The U.S. Federal Reserve said last week that it would end its asset purchases in March and likely raise interest rates for the first time in more than three years. Monetary policymakers around the world are trying to contain inflation fueled by rising energy prices and supply shortages as the global economy recovers from the COVID-19 pandemic.

The Czech Republic's central bank also raised rates Thursday. By contrast, the European Central Bank gave no indication it would hike rates this year despite record inflation in the 19 countries that use the euro. The bank's president acknowledged that high consumer prices could linger for "longer than expected," but policymakers decided Thursday to stick to a plan of carefully dialing back economic stimulus efforts this year.

With rate hikes come questions about whether they will aggravate the pressures on average people.

"If we don't take this action, it will be even worse," Bank of England Gov. Andrew Bailey told reporters.

Higher rates increase how much borrowers pay on everything from home mortgages to credit card purchases, reducing spending and slowing price increases. Lower rates tend to encourage spending and increase economic growth.

The Bank of England said it expects inflation to peak at around 7.25% in April. Based on that assumption, investors are betting the bank will raise its key rate to 1.5% by mid-2023.

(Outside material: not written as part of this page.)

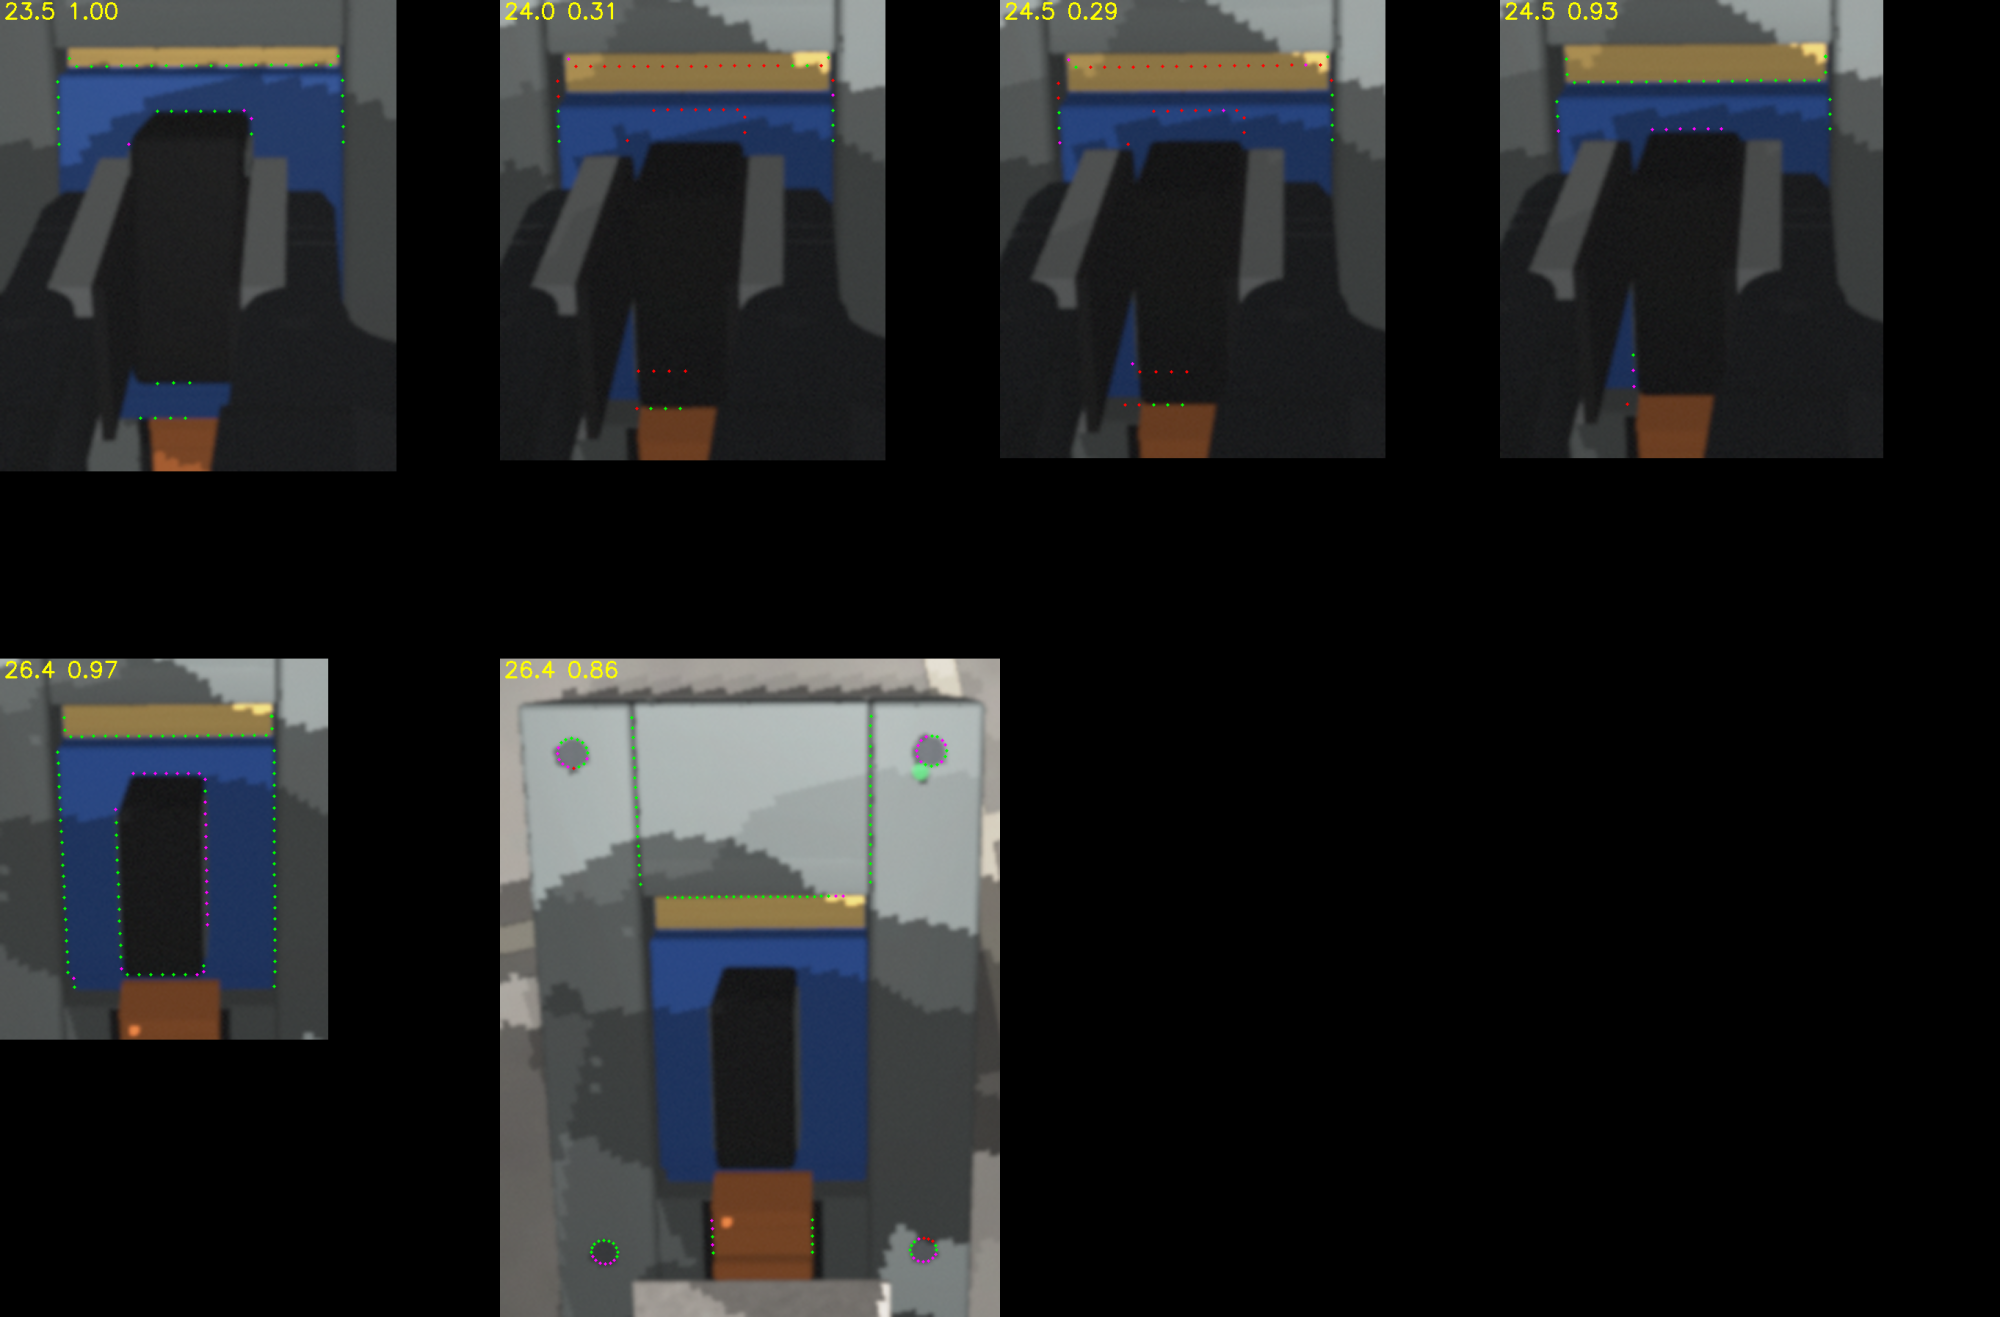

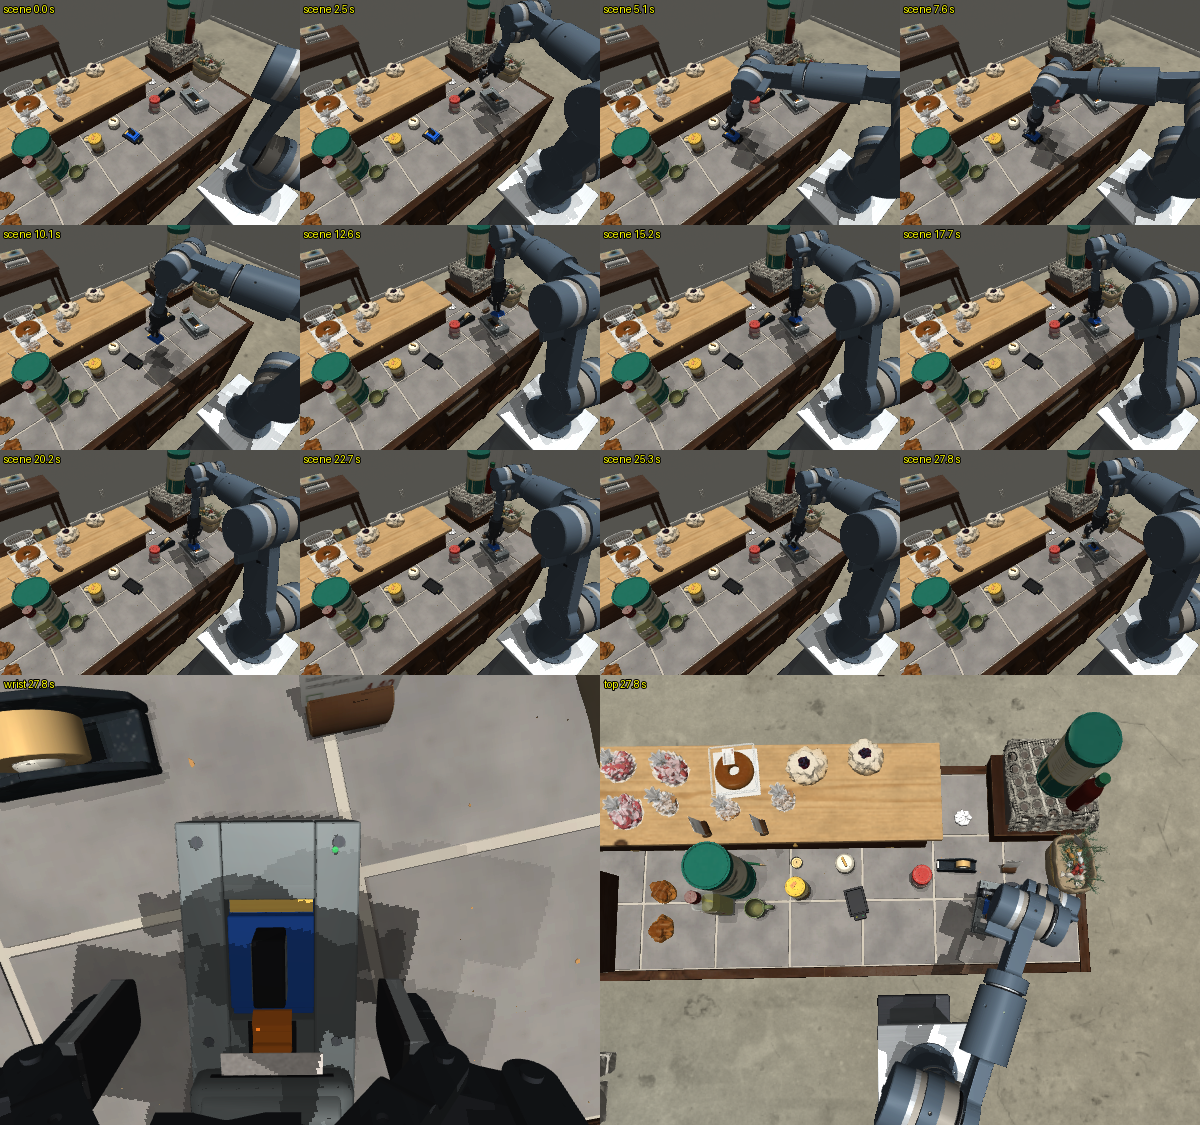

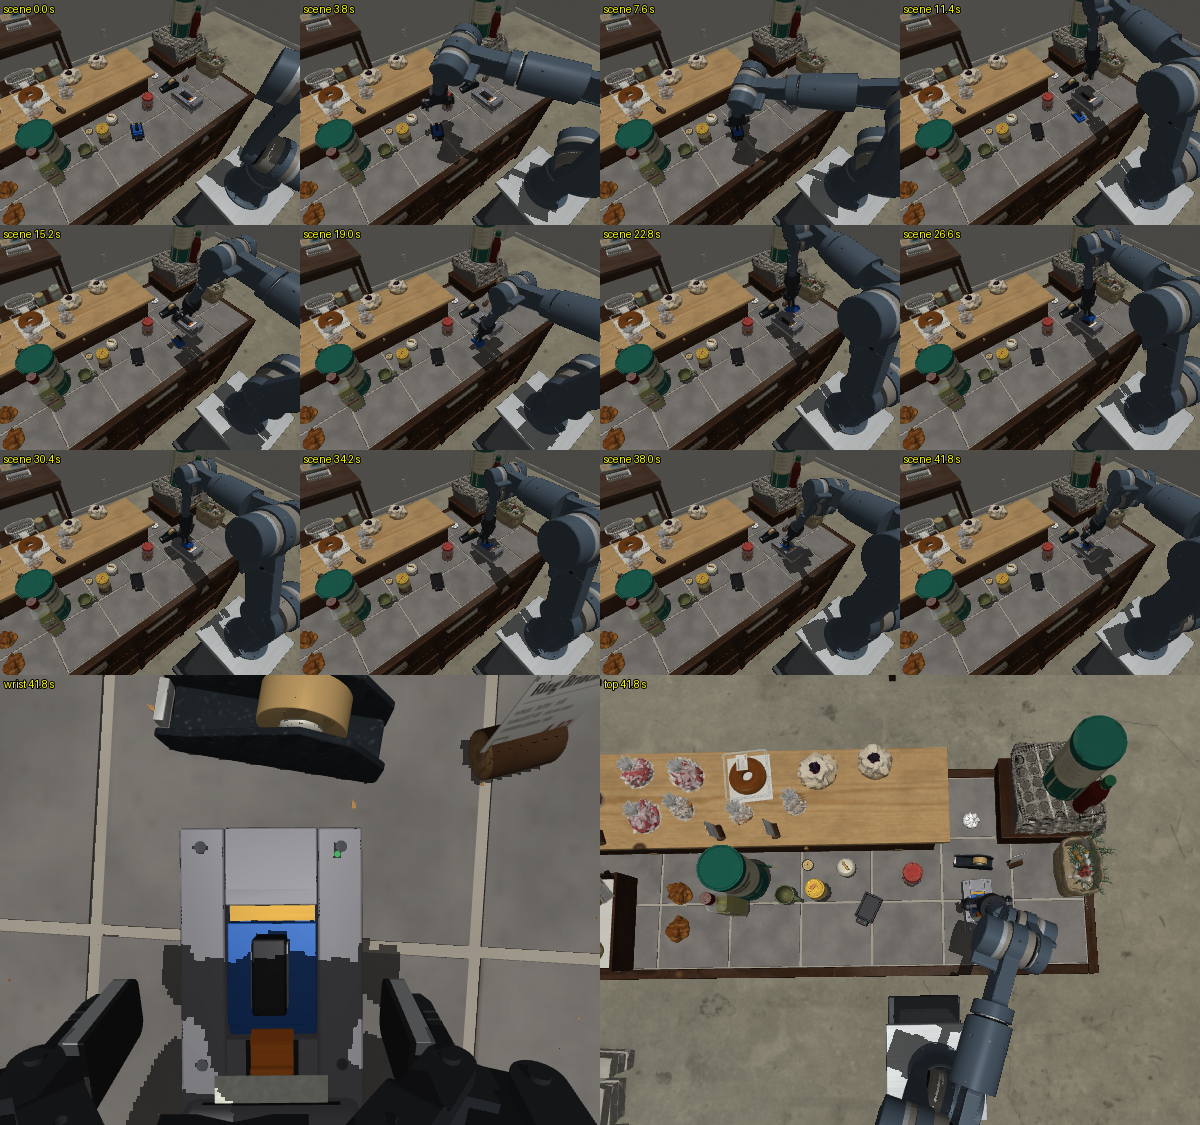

The bank adjusts interest rates as it tries to keep the inflation rate below 2% while also promoting economic growth.

Meanwhile, the bank said it would gradually start reducing its holdings of U.K. government bonds and corporate debt held by financial institutions, initially by not reinvesting the money it receives from maturing bonds.

It began those purchases in 2009 to pump money into the economy during the global financial crisis. Policymakers were forced to turn to asset purchases after they had slashed interest rates to 0.5%, limiting their ability to use interest rates to stimulate economic growth.

With rates remaining near record lows, the bank continued to buy bonds during the shocks caused by Britain's departure from the European Union and the pandemic. It is now the single biggest holder of U.K. government debt, owning 875 billion pounds ($1.19 trillion) of government bonds, known as gilts.

Sales of government bonds won't begin until the bank rate rises to 1%. But the monetary policy committee said the bank should begin selling its 20 billion-pound stockpile of corporate bonds, continuing through late next year.

Some analysts suggest that financial markets should be able to absorb bond sales as long as the central bank moves slowly.

But Russell Silbertson, a strategist at the investment firm Ninety One, sounded a note of caution. The only central bank to embark on such a policy was the Federal Reserve in 2018-19, and it was forced to reverse course, he said.

"The bank's decision to begin the process of shrinking their balance sheet is a step into the unknown," Silbertson said. "The bank's actions therefore warrant close attention."